7 november 2025

Groots al knielend - 4 - Dietrich Bonhoeffer

 De Duitse lutherse theoloog en predikant Dietrich Bonhoeffer (1906-1945) was een moedig man, die reeds twee dagen na de machtsovername door Hitler in een radiotoespraak waarschuwde (1 febr. 1933) om de Führer niet te verafgoden. Tot Hitler zelf zei hij dat hij zich bewust moest zijn van de beperking van zijn macht. Op dat moment werd de uitzending onderbroken. Bonhoeffer sloot zich aan bij de 'Bekennende Kirche', een groep protestantse theologen en gemeenten, die zich verzetten tegen staatsinmenging door de nazi's in hun kerkelijke zaken. Deze groep werd geïnspireerd door de grote theoloog Karl Barth.  
Voor Bonhoeffer was de kerk het lichaam van Christus en niet zomaar een plek waar over Christus gesproken wordt. Dat inzicht vraagt om een aangepast gedrag vol overgave en het zou een leidend idee zijn gedurende zijn gehele leven.
(Dietrich Bonhoeffer op bezoek bij Karl Barth - ©EDK)

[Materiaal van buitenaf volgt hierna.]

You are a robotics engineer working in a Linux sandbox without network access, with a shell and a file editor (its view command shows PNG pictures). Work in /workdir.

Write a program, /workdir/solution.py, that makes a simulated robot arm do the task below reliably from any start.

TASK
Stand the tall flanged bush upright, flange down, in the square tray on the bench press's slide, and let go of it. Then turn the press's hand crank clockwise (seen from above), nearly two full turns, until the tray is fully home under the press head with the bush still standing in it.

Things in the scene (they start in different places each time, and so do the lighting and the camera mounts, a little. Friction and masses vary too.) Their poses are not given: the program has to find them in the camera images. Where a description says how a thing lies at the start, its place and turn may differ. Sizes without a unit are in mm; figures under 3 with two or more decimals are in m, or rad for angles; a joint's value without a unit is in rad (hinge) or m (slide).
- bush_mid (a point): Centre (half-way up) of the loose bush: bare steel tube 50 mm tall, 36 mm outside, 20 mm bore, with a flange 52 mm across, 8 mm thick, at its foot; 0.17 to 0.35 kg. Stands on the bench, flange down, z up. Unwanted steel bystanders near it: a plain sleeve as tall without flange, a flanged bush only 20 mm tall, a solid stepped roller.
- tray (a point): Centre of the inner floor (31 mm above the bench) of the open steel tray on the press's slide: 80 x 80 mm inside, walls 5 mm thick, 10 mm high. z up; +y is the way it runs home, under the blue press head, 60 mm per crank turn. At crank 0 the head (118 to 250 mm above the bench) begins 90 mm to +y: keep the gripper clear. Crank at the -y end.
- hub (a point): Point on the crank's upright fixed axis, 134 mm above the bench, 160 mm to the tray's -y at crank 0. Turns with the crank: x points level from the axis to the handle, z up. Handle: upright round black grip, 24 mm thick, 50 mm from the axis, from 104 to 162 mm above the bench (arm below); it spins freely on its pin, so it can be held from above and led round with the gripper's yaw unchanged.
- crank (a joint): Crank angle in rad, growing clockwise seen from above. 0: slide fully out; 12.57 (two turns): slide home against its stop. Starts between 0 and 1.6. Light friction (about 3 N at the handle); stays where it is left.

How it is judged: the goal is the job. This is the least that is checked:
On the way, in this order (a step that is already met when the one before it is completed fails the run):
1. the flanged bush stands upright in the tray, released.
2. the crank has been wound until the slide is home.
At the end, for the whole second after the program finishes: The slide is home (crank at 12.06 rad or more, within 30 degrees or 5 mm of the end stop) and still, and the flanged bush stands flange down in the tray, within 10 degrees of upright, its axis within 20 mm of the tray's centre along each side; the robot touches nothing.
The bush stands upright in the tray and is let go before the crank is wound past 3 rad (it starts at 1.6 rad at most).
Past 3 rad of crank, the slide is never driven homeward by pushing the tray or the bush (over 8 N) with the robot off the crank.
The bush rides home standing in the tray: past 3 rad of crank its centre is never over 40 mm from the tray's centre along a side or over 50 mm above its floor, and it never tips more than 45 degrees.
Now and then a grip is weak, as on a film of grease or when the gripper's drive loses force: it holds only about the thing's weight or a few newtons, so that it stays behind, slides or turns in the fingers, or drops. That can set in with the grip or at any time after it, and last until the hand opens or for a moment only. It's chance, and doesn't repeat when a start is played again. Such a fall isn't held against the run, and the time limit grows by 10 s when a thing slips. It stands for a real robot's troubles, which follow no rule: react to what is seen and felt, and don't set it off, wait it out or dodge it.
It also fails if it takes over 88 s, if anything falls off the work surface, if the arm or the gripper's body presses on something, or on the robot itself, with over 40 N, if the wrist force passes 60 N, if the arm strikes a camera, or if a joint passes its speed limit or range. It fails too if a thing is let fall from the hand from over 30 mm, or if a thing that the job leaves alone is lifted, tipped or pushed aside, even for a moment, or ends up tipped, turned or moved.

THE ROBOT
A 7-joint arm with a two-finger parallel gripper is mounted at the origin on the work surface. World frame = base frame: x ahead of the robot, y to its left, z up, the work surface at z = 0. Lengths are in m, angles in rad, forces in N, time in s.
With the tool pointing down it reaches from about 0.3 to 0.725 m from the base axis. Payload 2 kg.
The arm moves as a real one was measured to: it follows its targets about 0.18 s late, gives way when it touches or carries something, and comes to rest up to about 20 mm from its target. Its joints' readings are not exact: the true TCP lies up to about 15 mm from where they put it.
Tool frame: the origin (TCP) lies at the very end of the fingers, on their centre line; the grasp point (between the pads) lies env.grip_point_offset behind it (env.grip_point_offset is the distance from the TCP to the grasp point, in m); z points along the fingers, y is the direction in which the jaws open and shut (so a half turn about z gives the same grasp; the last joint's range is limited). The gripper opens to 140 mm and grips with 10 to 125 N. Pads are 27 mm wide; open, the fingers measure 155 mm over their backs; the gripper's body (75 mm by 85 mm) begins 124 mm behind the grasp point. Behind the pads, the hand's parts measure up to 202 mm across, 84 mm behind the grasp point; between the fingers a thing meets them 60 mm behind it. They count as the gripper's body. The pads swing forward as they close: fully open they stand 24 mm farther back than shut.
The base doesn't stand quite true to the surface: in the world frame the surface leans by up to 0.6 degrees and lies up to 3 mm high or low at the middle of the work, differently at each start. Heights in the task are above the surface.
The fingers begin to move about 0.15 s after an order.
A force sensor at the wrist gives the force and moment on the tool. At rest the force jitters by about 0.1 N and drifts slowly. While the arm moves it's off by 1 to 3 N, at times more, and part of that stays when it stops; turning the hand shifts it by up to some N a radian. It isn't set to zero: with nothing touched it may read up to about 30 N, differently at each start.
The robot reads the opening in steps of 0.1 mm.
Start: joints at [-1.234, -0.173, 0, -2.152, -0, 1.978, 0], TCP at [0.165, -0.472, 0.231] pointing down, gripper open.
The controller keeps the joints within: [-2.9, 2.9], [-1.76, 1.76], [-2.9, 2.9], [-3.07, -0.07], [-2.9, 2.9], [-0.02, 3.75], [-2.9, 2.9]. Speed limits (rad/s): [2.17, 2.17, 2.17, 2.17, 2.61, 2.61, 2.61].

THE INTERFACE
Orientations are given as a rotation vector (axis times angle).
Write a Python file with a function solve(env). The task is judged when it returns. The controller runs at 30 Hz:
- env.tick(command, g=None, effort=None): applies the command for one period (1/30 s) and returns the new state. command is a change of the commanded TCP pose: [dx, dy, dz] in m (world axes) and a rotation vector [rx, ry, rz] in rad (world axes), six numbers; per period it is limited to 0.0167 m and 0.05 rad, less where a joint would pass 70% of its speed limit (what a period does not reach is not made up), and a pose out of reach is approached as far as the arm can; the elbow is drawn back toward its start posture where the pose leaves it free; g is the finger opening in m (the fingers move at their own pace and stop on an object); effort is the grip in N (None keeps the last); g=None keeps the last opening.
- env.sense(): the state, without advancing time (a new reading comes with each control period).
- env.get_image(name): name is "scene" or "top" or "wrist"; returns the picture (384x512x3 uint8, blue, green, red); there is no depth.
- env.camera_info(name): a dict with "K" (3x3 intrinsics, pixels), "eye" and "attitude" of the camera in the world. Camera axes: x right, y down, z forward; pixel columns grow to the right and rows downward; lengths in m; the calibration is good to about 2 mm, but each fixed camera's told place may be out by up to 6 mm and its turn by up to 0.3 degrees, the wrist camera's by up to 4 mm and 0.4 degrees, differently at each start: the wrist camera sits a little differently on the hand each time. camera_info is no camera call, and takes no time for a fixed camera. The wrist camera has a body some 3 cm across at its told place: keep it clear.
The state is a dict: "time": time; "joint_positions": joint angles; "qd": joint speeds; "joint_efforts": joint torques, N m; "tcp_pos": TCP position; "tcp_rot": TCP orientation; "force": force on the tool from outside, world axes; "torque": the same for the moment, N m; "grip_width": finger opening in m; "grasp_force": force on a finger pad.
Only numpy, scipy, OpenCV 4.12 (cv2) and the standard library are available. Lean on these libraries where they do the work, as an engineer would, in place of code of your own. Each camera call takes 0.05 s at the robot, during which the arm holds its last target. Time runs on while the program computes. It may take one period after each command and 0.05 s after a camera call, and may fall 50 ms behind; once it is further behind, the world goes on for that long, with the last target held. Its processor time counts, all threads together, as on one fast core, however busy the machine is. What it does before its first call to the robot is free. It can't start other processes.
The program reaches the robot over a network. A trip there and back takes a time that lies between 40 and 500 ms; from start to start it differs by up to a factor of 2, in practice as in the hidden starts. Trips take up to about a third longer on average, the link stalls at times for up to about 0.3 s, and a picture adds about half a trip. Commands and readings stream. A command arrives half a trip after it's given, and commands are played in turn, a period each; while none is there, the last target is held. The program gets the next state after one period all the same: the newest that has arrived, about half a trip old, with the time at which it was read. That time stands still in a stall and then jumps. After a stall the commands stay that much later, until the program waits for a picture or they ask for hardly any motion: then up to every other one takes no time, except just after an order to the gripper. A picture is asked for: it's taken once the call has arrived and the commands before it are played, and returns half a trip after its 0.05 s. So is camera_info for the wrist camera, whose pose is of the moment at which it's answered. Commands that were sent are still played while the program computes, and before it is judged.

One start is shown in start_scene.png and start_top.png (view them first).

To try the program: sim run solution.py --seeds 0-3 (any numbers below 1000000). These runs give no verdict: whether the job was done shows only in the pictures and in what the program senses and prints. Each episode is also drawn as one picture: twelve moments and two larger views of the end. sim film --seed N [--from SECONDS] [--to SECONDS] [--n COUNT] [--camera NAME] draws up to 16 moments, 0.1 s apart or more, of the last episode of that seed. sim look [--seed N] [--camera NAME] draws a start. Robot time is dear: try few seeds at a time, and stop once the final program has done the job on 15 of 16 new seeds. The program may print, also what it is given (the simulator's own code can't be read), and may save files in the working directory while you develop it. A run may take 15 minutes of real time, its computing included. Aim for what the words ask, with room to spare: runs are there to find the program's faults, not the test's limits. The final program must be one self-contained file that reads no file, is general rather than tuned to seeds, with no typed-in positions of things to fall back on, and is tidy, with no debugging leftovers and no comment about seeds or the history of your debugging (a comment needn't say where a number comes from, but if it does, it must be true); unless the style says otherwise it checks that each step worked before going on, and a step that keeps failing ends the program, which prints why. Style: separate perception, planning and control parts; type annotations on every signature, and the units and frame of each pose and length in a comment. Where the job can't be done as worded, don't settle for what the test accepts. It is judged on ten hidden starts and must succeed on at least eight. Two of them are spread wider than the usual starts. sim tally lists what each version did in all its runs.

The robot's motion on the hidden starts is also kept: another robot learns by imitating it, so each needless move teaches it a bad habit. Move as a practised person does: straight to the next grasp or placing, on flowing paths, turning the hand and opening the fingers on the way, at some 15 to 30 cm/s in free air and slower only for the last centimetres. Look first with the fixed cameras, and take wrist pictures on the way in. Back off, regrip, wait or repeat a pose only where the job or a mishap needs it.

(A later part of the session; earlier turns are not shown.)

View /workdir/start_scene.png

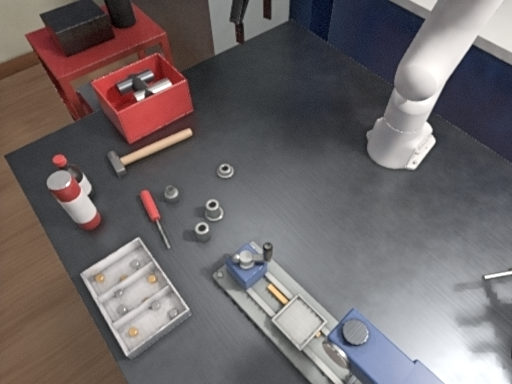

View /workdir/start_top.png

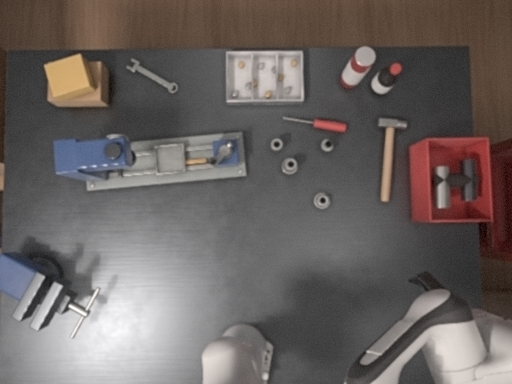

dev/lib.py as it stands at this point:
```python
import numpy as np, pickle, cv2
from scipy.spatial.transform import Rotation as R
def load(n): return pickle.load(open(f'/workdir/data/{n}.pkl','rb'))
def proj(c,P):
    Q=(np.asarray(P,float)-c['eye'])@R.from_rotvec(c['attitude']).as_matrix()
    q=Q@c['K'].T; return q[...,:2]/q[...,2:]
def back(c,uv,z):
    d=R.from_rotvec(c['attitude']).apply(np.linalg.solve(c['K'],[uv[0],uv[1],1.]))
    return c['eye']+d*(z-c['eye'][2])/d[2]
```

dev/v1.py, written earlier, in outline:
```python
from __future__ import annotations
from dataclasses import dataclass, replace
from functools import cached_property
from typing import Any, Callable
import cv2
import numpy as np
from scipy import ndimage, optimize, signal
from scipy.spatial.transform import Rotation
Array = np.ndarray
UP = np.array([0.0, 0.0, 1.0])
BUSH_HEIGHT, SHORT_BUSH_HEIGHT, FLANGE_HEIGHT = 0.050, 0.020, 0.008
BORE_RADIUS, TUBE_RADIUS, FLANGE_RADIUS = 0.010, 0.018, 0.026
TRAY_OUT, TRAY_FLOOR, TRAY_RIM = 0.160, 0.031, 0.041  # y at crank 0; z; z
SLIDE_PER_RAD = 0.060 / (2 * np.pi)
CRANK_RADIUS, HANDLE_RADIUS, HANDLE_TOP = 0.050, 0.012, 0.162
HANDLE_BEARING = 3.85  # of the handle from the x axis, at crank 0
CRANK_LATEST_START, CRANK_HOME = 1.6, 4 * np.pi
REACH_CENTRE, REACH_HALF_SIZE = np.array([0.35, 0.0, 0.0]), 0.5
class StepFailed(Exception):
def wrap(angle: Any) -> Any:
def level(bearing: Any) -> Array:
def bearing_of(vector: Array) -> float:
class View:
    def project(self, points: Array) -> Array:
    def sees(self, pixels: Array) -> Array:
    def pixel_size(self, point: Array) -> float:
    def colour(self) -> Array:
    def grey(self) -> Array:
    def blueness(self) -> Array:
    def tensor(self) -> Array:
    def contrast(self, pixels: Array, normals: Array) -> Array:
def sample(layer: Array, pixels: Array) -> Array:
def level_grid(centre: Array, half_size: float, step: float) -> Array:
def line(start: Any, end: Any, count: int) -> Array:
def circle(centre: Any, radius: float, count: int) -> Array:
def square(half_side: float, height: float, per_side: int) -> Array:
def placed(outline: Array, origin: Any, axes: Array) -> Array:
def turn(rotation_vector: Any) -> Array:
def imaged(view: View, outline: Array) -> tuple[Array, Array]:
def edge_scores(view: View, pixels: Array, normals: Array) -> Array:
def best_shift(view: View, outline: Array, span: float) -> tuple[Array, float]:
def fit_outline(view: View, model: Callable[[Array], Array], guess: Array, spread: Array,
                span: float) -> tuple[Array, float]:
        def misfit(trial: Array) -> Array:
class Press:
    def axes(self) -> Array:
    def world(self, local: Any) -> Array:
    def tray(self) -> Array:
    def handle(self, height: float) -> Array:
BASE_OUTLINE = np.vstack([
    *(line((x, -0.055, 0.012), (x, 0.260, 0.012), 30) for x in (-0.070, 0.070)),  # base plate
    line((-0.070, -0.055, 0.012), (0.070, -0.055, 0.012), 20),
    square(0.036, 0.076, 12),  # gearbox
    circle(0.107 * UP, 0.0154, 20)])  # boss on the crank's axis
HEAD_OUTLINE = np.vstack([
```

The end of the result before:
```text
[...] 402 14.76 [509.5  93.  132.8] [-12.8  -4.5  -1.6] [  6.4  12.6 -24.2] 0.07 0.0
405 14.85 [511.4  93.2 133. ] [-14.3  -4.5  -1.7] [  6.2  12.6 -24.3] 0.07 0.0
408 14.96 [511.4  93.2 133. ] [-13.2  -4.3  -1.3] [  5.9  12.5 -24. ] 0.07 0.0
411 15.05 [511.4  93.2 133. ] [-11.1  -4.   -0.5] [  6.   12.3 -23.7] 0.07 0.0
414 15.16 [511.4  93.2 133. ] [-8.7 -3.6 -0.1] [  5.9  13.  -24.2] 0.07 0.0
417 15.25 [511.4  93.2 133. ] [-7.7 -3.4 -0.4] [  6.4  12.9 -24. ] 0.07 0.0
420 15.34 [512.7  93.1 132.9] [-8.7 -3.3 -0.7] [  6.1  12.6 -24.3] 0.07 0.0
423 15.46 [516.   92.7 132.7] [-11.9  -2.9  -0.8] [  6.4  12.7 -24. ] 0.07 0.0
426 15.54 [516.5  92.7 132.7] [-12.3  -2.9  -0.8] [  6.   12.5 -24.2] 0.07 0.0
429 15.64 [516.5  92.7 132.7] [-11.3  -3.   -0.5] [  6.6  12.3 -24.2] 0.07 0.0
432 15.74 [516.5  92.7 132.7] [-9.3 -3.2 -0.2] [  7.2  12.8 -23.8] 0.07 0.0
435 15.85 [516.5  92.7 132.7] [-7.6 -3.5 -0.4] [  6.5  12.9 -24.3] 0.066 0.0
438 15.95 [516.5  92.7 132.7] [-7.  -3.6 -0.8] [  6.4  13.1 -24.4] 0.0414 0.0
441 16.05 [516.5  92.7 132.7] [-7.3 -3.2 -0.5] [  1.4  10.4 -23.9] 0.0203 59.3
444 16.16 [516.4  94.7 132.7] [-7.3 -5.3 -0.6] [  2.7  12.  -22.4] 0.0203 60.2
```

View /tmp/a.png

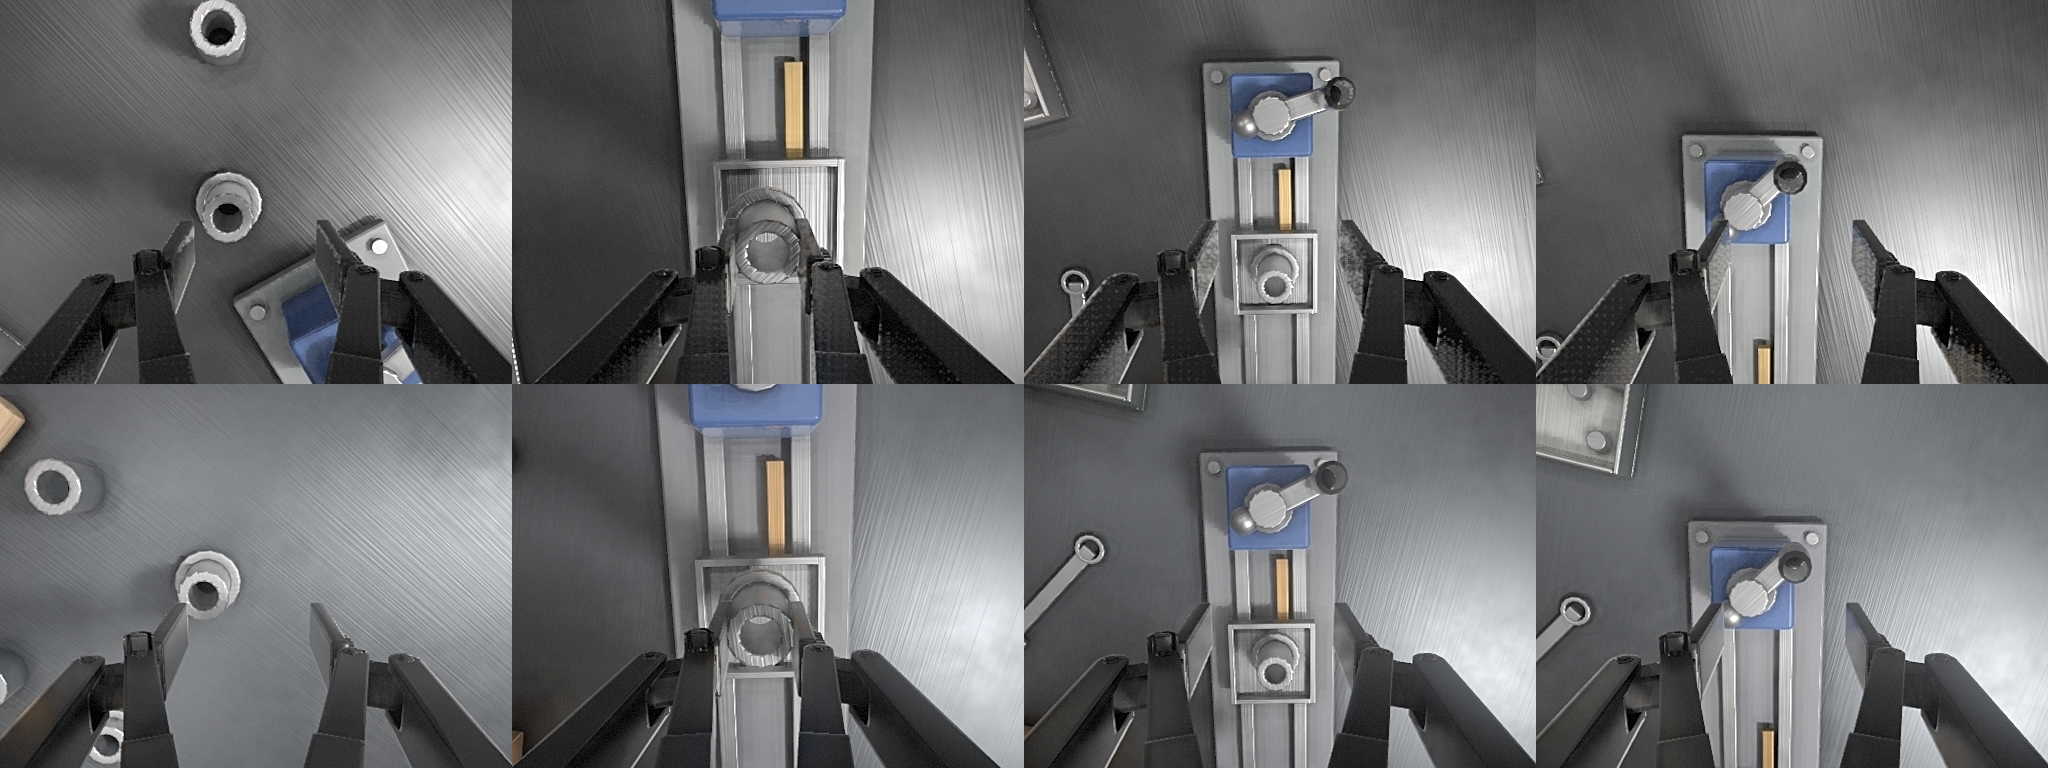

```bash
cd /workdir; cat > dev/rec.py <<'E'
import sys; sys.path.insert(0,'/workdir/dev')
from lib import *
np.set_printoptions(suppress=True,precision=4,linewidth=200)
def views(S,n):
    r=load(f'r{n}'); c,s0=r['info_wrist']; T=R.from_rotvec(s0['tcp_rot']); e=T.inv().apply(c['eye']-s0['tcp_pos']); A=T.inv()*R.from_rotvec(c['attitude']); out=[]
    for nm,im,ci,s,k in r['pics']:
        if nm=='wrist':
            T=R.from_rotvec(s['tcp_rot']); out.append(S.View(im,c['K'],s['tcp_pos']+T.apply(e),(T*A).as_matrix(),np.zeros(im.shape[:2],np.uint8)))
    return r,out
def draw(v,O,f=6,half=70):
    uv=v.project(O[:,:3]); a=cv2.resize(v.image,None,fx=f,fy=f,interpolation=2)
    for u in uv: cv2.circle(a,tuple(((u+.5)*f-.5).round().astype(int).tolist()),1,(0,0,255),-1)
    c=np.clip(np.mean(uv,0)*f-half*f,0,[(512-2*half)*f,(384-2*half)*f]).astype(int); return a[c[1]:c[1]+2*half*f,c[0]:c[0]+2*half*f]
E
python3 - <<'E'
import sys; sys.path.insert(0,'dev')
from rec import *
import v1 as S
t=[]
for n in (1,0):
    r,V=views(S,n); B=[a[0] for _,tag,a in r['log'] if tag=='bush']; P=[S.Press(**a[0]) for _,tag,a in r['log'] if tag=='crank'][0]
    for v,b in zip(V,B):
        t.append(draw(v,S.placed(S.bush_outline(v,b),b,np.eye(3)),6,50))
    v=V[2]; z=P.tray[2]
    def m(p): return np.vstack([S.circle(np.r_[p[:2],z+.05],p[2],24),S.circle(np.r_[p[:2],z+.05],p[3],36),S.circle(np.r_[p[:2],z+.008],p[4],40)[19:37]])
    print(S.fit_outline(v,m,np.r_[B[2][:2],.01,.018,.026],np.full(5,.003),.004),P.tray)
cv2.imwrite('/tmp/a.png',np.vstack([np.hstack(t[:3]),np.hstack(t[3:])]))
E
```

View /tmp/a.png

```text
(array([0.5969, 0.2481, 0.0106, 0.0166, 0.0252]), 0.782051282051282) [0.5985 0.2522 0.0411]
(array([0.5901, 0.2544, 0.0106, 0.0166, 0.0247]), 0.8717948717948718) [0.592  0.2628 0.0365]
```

In een meditatie van Dietrich Bonhoeffer over het vers van de profeet Jesaja : Want een Kind is ons geboren, een Zoon is ons gegeven (Jes. 9, 5), (vers dat in de kerstliturgie wordt gelezen als vooruitzegging van de komst van Jezus) horen we deze moedige man oproepen om te knielen bij het kerstekind. 
"Het gaat hier over de geboorte van een kind, niet over de revolutionaire daad van een sterke man, niet over de gedurfde ontdekking van een wijze, niet over het vrome werk van een heilige.
Wat koningen en staatslieden, filosofen en kunstenaars, godsdienststichters en moraalpredikers vergeefs proberen te bewerkstelligen, gebeurt nu door een pasgeboren kind. Als om de geweldigste menselijke inspanningen en prestaties te beschamen wordt hier een kind in het middelpunt van de wereldgeschiedenis geplaatst. Een kind, uit mensen geboren, een zoon, door God gegeven. Dat is het geheim van de verlossing van de wereld; heel het verleden en heel de toekomst ligt in dit gebeuren opgesloten. De oneindige barmhartigheid van de almachtige God daalt tot ons af in de gestalte van een kind, van zijn Zoon. (...)
Hoe willen wij dit kind ontmoeten? Zijn onze handen door de dagelijkse arbeid, die zij volbrachten, niet te stijf en te trots geworden om zich nog bij de aanblik van dit kind in gebed te vouwen? Dragen wij ons hoofd, dat zoveel moeilijke gedachten heeft moeten denken en zoveel problemen heeft moeten oplossen, niet te hoog, dan dat wij het voor het wonder van dit kind nog deemoedig zouden kunnen buigen? Kunnen we voor één keer al onze inspanningen, prestaties en gewichtigheden helemaal vergeten om met de herders en de wijzen uit het Oosten het goddelijk kind in de kribbe te aanbidden en daarin dankbaar de vervulling van ons hele leven te zien? Het is werkelijk een zeldzame aanblik, wanneer een sterk en trots man zijn knieën buigt voor dit kind, wanneer hij in ongekunstelde eenvoud in Hem zijn Heiland vindt en vereert, en er moet wel een meewarig hoofdschudden, misschien zelfs een boosaardig lachen door onze oude, wijze, ervaren en zelfverzekerde wereld gaan, wanneer zij de heilsroep van de gelovige christen hoort : 'Een kind is ons geboren, een zoon is ons gegeven.'
(uit : Bonhoeffer Brevier samengesteld door Otto Dudzus, uitg. Ten Have n.v., Baarn, 1968, blz 503-504 passim)

Het contrast tussen de trotse zelfverzekerde mens die zijn eigen gedachtenwereld als enige norm neemt en het machteloze kind dat vraagt om verwonderd te blijven over het onzegbare is nog immer actueel. De moed die Bonhoeffer opbracht tegen de barbaarsheid van het nazisme was geworteld in zijn knielen voor een kind blijft - jammer genoeg- ook nog altijd actueel en inspirerend.